Apesar dos resultados, por se tratar de um único caso, acreditamos que ainda é prematuro dizer que a ANE foi causada pela infecção por COVID-19.

Na China, uma equipe médica do Hospital Ditan de Beijing, afiliado à Universidade Médica da Capital conduziu o seqüenciamento genético das amostras de líquido cefalorraquidiano de um paciente do sexo masculino diagnosticando com a doença do novo coronavírus (COVID-19). O paciente apresentava, cujo líquido cefalorraquidiano tinha o vírus apresentava encefalite, uma inflamação do cérebro. Os resultados das análises indicam que o COVID-19 pode causar danos ao sistema nervoso central. O paciente quando internado na unidade de terapia intensiva (UTI) apresentou sintomas associados à diminuição da consciência, embora não houvesse sinais anormais nas imagens de tomografia computadorizada (TC). Tais sintomas neurológicos desapareceram gradualmente após o tratamento da encefalite viral.

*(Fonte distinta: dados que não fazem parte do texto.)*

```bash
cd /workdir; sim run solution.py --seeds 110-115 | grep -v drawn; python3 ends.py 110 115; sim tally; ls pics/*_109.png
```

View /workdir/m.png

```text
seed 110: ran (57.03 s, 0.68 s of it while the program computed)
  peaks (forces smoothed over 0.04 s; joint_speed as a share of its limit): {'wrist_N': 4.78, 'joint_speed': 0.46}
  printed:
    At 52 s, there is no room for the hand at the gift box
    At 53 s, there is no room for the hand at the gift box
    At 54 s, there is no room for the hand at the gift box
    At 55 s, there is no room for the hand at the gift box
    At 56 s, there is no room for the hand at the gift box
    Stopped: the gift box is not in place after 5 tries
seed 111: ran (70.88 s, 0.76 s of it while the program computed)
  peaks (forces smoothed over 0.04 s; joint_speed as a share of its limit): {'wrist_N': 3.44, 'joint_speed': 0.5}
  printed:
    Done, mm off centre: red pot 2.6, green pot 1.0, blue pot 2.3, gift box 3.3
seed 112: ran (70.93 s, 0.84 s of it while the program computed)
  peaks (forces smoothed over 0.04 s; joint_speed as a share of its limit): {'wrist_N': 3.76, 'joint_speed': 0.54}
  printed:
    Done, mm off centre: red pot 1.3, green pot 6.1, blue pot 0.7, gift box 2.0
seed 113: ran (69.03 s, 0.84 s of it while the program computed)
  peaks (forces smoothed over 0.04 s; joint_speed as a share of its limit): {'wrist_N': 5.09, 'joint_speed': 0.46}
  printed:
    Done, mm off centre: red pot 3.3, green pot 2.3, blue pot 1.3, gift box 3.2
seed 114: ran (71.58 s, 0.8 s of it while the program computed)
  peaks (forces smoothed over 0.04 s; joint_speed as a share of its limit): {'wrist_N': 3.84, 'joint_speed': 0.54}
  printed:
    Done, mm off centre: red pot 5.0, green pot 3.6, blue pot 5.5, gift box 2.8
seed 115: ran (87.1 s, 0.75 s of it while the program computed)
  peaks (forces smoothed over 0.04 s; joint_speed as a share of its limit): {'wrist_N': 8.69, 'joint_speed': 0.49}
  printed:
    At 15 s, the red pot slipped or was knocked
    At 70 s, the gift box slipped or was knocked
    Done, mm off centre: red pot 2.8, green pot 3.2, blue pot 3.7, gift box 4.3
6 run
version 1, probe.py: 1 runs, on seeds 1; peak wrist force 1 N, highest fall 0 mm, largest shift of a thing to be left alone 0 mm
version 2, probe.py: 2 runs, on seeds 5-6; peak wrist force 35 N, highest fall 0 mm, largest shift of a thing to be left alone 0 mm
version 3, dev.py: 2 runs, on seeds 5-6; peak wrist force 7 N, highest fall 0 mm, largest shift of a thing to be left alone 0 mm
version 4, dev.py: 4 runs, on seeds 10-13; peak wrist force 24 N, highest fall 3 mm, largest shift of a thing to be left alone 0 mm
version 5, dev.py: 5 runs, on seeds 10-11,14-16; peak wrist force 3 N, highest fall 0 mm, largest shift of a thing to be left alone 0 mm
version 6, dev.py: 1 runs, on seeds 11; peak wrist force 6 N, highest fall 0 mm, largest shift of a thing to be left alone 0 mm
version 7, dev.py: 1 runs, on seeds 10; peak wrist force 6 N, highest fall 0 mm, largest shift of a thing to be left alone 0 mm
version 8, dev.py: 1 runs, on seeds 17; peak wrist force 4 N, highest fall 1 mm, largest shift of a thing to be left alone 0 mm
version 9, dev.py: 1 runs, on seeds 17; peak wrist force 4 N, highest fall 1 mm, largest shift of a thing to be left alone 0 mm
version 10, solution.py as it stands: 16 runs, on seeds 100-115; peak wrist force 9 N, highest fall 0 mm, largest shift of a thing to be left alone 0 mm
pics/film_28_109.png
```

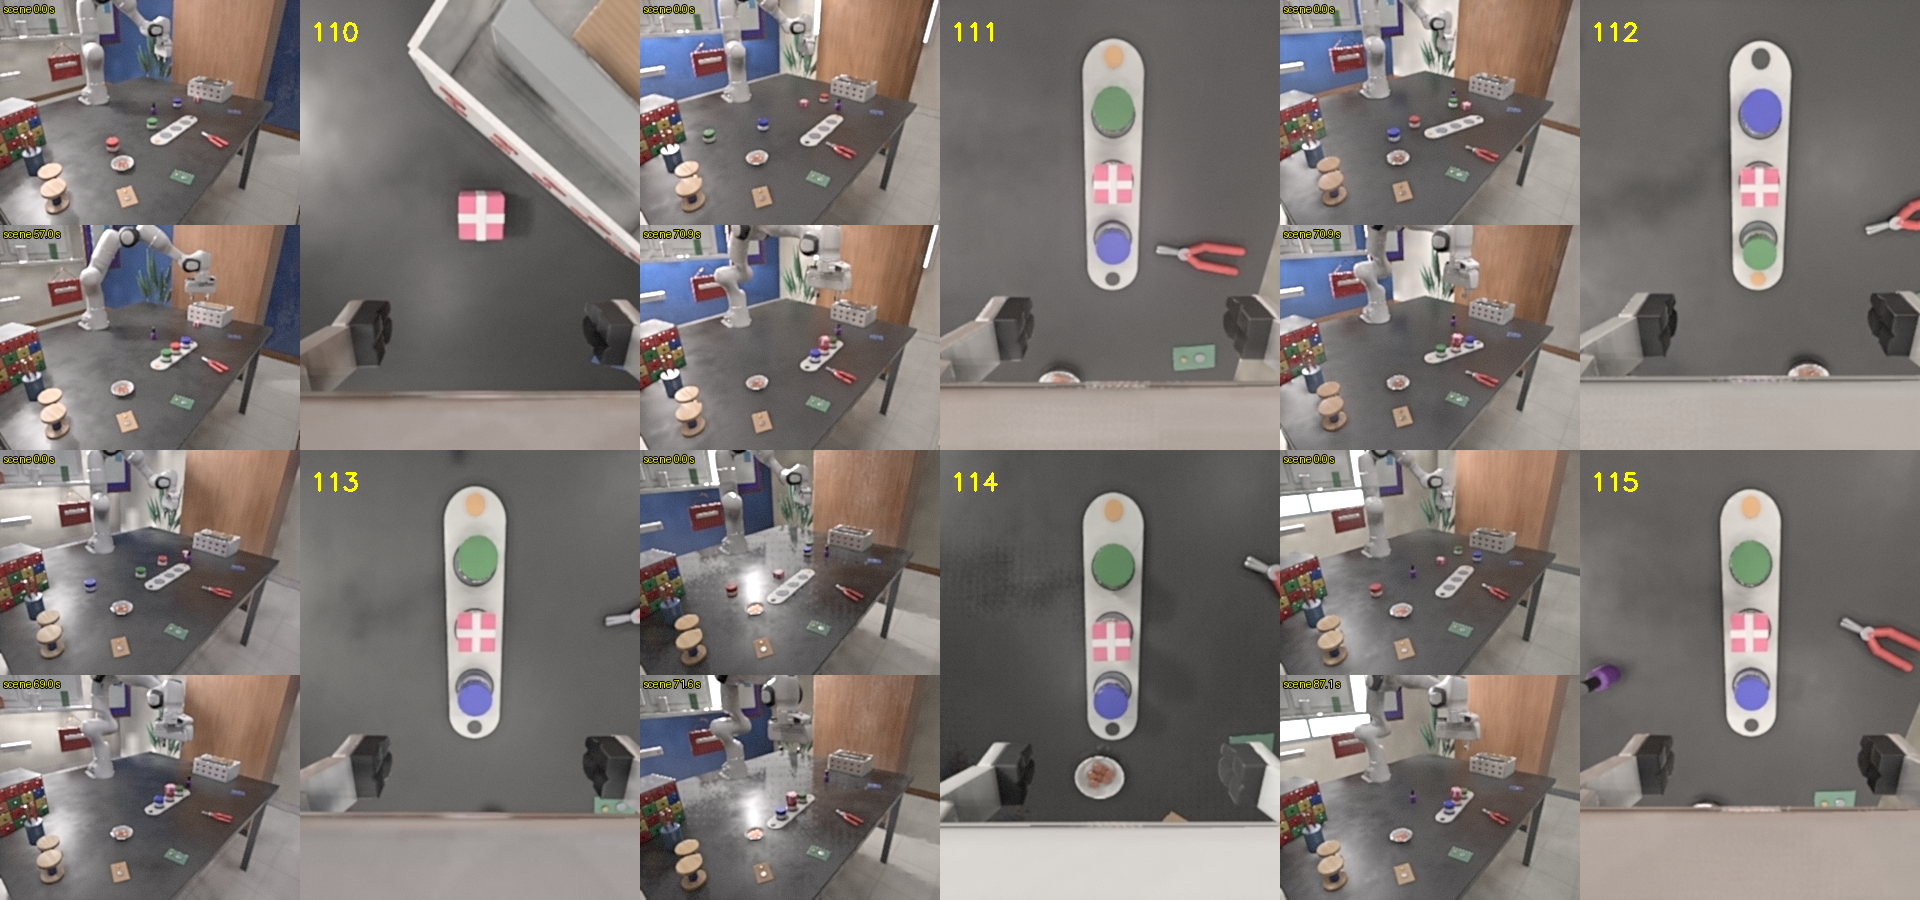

Dessa forma, é importante observar que pacientes que apresentem distúrbios neurológicos, especialmente acometimento de consciência, a equipe médica deve investigar a possibilidade de infecções do sistema nervoso e realizar os testes de líquido cefalorraquidiano oportunamente, para evitar atrasos de diagnóstico e reduzir a taxa de mortalidade de pacientes críticos.

Também é importante ressaltar que, a partir de observações post mortem em humanos e, experimentos com animais com outras variantes do coronavírus,  Matthew Anderson, neuropatologista do Beth Israel Deaconess Medical Center, em Boston e Stanley Perlman,  da Universidade de Iowa, constataram que os coronavírus podem chegar ao sistema nervoso antes mesmo de atingir o pulmão. Isso ocorreria por via intranasal, quando, a caminho dos pulmões, os vírus seriam internalizados pelos filetes nervosos que inervam a mucosa olfatória e respiratória.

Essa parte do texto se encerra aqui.